July 19, 2018 by David Gambrill
A plumbing contractor facing a subrogation lawsuit from a homeowner’s insurer is not eligible for coverage under the homeowner’s purchased Residential Builders–All Risks [RBAR] insurance policy, an Ontario court has ruled.
Joseph and Lidia Maio had their dream home built on a property in Vaughan, Ontario. It took two years to build and was finally completed in September 2009. Nine days after the Maios moved into their new place on Nov. 1, 2009, a faucet on the main floor became detached, resulting in a flood that caused over $3 million in damage.
The Maios made a claim under their homeowner’s policy. Their insurer started a subrogated action on their behalf against the City of Vaughan, Kapp Contracting (a subcontractor that had provided services) and Mer Mechanical Inc., the contractor that installed the faucet.
The actions against the City of Vaughan and Kapp Contracting have settled. The trial in the action against Mer Mechanical is scheduled for September 2018.
Mer Mechanical asked the court for summary judgment to dismiss the case, arguing that it was covered under the RBAR policy that the Maios had purchased for the period covering the construction of their home. Since the RBAR policy included a waiver of subrogation, the claim against Mer Mechanical should be disallowed, the plumbing contractor argued in court.
But the court found the RBAR coverage did not apply to Mer Mechanical, based on the policy wording defining both an “occurrence” and the “inception of the event.”
The Maios held two policies covering the construction phase; each had a different definition of occurrence. The court found the RBAR policy took precedence over the other, and the definition in the RBAR policy refers to “any one loss, casualty or disaster or series of losses, casualties or disasters, arising out of one event.”
At some time between June and August 2009, before the RBAR policy expired, Mer Mechanical installed a faucet in the main floor of the house. On Nov. 9, 2009, after the expiry of the RBAR policy, an extension tube connecting the faucet to the water line separated, resulting in a leak.
An engineer retained by Mer Mechanical suggested the components of the faucet began to be stressed soon after it was installed, which affected the water seal’s resistance to water pressure. He referred to this as “creep/stress relaxation.” This ultimately led to the failure of the faucet on Nov. 10, 2009.
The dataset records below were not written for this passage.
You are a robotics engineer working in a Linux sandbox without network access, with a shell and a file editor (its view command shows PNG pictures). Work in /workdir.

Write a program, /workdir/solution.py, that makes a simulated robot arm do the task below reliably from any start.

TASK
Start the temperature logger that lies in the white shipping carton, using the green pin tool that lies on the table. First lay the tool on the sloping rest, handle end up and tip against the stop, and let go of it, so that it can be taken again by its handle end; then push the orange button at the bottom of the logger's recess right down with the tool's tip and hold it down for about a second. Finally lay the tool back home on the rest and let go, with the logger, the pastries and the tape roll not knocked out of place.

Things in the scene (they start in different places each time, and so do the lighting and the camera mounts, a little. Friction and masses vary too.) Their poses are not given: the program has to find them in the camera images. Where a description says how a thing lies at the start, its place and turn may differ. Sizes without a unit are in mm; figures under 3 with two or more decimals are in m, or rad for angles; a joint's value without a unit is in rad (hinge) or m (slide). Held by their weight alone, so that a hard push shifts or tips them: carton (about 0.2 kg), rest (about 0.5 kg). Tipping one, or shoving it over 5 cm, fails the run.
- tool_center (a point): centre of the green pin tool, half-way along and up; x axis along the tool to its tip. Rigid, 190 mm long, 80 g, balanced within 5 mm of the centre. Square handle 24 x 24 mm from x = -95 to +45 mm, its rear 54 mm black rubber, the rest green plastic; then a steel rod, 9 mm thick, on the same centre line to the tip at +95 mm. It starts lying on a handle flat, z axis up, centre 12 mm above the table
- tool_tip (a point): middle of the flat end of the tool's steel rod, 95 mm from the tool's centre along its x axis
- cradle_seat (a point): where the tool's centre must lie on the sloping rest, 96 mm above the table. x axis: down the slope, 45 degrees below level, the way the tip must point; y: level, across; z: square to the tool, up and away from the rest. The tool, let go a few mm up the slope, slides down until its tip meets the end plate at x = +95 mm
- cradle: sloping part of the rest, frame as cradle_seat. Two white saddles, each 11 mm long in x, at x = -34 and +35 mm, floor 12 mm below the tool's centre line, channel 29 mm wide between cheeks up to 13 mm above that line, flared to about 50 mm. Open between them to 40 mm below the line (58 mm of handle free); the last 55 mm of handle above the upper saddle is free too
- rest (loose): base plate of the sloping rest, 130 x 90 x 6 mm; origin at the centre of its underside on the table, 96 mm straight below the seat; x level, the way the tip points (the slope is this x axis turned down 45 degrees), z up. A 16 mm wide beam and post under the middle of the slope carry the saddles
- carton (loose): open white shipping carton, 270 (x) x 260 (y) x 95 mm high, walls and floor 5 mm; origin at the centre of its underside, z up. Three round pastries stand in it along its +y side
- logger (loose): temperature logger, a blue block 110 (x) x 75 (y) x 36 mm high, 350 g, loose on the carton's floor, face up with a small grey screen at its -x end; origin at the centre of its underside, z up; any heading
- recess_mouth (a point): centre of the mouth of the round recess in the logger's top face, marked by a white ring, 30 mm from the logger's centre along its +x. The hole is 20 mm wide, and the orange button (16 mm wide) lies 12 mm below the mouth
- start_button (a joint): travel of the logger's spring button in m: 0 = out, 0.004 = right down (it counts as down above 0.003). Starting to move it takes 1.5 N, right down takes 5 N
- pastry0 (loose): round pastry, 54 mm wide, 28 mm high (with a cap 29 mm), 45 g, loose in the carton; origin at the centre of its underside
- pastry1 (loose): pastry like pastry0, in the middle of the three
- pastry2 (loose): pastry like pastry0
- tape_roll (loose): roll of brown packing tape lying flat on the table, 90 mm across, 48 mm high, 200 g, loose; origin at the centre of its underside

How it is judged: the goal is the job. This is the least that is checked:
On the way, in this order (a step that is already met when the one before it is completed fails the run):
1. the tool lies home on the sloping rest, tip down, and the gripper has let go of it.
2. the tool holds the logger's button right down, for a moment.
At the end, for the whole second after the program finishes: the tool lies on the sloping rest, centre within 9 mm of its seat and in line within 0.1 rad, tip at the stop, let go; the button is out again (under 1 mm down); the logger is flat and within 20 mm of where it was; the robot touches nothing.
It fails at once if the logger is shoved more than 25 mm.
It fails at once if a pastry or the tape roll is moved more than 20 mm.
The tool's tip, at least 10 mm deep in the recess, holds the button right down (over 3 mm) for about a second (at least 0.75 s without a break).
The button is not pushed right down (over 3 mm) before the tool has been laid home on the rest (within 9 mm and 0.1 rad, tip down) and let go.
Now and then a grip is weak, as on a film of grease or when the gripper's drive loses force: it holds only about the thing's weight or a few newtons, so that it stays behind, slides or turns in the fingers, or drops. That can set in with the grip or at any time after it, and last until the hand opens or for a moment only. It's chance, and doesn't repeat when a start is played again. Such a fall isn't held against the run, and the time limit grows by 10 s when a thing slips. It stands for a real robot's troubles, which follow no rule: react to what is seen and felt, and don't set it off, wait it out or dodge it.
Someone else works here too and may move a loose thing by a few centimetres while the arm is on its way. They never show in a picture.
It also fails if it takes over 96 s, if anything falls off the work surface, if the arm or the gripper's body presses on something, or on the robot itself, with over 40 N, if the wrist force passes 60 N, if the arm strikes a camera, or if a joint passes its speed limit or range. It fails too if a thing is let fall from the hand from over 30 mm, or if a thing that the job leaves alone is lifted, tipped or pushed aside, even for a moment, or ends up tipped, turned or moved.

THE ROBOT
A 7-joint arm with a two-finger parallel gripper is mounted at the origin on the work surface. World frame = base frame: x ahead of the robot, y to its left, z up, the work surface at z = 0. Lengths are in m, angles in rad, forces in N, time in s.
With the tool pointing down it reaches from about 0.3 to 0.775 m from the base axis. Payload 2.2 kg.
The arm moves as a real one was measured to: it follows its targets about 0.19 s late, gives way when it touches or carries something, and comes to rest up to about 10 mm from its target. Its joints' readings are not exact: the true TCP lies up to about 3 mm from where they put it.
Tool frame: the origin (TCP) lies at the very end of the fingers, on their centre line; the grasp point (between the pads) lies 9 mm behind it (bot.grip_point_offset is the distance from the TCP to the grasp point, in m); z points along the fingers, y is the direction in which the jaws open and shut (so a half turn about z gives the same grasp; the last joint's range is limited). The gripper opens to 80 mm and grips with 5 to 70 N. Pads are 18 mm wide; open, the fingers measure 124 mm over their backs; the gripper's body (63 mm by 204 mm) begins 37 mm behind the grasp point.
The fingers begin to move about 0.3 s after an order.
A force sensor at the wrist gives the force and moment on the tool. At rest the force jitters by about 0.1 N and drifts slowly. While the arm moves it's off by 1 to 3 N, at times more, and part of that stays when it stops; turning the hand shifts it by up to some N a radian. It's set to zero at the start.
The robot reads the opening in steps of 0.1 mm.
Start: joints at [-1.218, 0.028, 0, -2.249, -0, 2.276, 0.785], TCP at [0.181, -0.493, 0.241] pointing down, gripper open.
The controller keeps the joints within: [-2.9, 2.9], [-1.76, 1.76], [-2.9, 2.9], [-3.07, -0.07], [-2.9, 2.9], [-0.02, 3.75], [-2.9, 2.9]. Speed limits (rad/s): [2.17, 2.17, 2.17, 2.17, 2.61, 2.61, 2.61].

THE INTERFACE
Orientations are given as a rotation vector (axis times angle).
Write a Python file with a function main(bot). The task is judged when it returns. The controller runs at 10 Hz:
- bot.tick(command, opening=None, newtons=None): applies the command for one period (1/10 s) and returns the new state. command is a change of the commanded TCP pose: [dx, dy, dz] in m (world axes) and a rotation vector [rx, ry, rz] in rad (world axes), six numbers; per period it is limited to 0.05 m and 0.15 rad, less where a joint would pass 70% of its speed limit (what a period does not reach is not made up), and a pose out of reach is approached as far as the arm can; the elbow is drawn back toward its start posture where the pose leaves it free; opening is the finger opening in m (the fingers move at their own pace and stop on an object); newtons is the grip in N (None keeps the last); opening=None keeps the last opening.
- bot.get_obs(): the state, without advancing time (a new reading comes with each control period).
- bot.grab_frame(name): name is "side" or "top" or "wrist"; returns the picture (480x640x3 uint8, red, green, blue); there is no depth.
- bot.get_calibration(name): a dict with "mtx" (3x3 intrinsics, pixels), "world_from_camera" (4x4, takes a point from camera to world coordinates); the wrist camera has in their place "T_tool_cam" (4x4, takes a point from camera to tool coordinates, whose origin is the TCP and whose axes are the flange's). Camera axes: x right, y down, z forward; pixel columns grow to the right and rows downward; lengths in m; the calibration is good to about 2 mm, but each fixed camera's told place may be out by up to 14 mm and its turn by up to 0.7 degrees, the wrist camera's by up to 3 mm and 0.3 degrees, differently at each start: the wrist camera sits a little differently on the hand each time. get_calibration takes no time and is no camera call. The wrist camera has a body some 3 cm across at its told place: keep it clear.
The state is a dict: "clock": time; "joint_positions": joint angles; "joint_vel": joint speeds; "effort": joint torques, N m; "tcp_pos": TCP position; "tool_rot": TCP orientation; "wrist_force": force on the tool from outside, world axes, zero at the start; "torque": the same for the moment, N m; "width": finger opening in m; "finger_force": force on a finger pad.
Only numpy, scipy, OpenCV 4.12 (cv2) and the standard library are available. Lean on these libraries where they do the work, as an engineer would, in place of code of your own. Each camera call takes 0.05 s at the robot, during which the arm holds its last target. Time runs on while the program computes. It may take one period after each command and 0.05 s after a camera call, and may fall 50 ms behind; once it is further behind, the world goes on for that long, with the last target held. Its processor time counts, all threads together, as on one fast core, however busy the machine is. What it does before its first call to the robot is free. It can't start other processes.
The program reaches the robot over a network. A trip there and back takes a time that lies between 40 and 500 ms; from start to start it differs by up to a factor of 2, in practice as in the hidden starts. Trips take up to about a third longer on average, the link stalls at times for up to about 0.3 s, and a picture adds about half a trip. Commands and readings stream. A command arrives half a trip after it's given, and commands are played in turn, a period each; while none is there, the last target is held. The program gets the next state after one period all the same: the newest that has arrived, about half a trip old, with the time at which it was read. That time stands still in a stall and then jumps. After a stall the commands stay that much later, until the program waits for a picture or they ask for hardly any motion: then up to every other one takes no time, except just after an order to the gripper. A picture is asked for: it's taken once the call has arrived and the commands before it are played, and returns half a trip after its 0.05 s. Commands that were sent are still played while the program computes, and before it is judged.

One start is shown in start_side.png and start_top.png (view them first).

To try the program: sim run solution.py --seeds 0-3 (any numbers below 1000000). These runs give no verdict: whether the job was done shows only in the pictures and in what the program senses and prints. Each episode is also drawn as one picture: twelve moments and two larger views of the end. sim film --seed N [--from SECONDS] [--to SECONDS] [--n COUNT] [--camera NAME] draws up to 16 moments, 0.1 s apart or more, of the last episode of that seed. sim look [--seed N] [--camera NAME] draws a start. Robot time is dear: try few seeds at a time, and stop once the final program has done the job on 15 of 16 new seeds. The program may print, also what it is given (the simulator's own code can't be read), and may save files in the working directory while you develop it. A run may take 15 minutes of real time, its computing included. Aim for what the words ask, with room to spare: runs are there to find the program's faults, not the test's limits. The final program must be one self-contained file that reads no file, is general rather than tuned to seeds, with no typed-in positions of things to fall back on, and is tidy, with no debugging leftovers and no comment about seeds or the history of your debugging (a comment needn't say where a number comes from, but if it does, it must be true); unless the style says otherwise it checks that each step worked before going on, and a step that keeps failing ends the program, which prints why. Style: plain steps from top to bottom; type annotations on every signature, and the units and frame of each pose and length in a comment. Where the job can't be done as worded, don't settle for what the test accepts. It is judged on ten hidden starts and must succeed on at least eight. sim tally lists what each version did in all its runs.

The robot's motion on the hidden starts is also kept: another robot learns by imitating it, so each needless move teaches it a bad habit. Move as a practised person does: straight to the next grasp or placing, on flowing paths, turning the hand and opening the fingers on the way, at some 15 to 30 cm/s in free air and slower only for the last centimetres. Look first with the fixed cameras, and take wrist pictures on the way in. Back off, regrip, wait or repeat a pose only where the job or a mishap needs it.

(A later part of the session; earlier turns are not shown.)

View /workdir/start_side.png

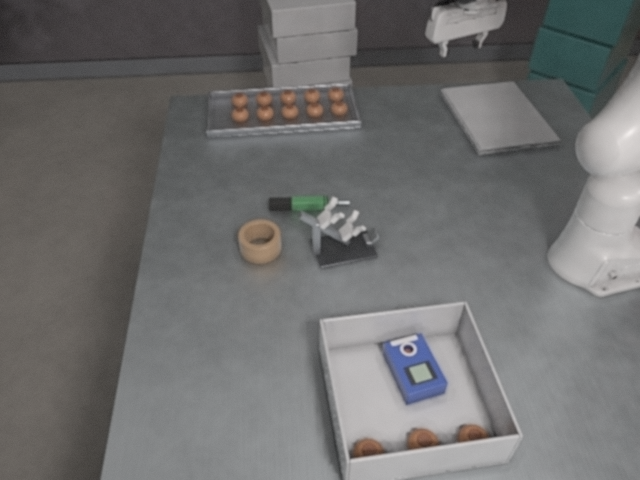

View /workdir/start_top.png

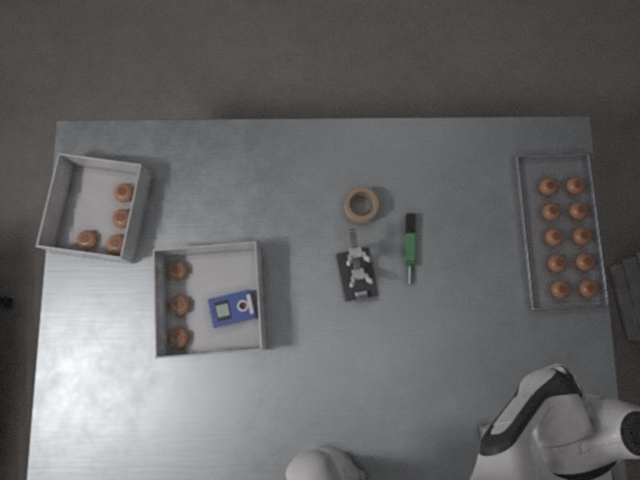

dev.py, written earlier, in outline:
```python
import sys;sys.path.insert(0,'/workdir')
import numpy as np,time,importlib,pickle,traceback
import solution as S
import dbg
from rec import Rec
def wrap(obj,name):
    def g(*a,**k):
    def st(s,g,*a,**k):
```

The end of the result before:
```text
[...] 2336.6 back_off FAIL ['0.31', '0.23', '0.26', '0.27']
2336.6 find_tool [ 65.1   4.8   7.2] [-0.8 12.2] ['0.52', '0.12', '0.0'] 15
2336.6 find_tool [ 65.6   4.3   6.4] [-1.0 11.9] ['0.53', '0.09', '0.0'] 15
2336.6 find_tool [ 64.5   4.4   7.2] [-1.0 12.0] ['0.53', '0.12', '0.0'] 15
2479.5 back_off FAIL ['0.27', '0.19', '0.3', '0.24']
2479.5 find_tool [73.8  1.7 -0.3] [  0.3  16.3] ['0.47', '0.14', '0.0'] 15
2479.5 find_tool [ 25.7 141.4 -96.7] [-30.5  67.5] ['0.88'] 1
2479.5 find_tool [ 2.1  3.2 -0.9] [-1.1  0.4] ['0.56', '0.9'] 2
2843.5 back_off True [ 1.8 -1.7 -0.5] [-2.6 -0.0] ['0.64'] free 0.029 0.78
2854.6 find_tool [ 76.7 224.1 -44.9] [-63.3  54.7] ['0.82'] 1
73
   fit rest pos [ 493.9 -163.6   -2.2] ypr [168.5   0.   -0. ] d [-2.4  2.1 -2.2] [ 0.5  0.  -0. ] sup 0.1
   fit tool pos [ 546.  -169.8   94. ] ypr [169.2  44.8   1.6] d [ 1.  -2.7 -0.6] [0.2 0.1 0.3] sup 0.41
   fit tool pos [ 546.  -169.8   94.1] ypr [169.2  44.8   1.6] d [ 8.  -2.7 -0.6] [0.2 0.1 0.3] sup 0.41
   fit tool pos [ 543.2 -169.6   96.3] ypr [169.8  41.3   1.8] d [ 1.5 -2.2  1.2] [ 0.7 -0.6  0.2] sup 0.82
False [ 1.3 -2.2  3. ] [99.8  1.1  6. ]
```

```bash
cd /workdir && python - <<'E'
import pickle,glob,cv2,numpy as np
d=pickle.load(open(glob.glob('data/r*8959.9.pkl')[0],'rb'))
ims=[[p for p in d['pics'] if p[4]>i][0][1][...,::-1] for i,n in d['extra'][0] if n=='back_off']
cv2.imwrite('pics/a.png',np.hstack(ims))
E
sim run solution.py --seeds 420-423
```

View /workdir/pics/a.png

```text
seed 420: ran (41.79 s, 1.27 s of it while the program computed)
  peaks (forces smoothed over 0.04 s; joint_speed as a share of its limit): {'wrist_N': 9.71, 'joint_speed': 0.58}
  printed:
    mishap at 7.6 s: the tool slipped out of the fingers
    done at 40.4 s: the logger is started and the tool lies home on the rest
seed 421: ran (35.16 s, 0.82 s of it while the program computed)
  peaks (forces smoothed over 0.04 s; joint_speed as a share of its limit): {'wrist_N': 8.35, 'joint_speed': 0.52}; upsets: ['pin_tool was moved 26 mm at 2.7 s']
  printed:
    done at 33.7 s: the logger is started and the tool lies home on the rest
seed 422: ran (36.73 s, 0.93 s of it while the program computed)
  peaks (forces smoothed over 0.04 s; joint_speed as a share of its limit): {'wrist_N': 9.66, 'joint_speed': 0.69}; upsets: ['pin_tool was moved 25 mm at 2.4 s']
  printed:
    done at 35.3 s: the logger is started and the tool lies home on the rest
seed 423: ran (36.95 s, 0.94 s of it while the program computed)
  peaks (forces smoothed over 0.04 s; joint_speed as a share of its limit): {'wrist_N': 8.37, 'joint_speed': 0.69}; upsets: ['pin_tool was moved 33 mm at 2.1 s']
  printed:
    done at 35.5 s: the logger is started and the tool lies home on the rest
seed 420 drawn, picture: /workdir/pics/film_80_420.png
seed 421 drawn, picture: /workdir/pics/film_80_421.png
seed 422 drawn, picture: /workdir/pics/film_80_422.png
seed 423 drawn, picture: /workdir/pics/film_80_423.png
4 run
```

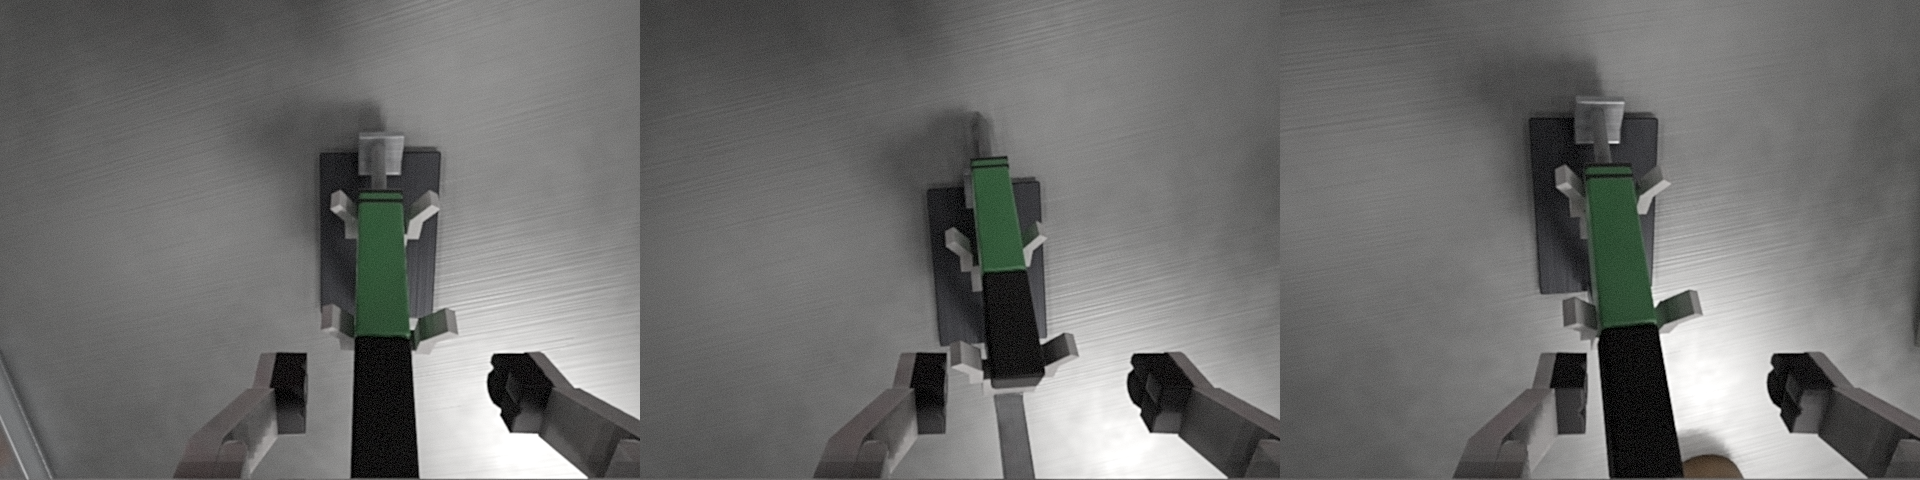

Mer Mechanical argued the “inception of the event” was the improper installation resulting in the “creep/stress relaxation.” Since this happened during the coverage period, the insurer was liable for the resulting loss according to the terms of the policy.
But the court found the “occurrence” referred to only “one loss…arising out of one event,” and that the “event” described in the policy referred to the detachment of the faucet from the water supply.
“With respect, the defendant appears to have confused ‘inception’ with ‘cause,’” Ontario Superior Court Justice Andras Schreck wrote. “The terms are not synonymous.”
The inception of an event means the “beginning” of the event, he added. “The cause of an event is not part of the event, but, rather, distinct from it. An event cannot be the cause of itself. Thus, the ‘inception of the event’ was not the installation of the faucet and did not occur during the policy coverage period.”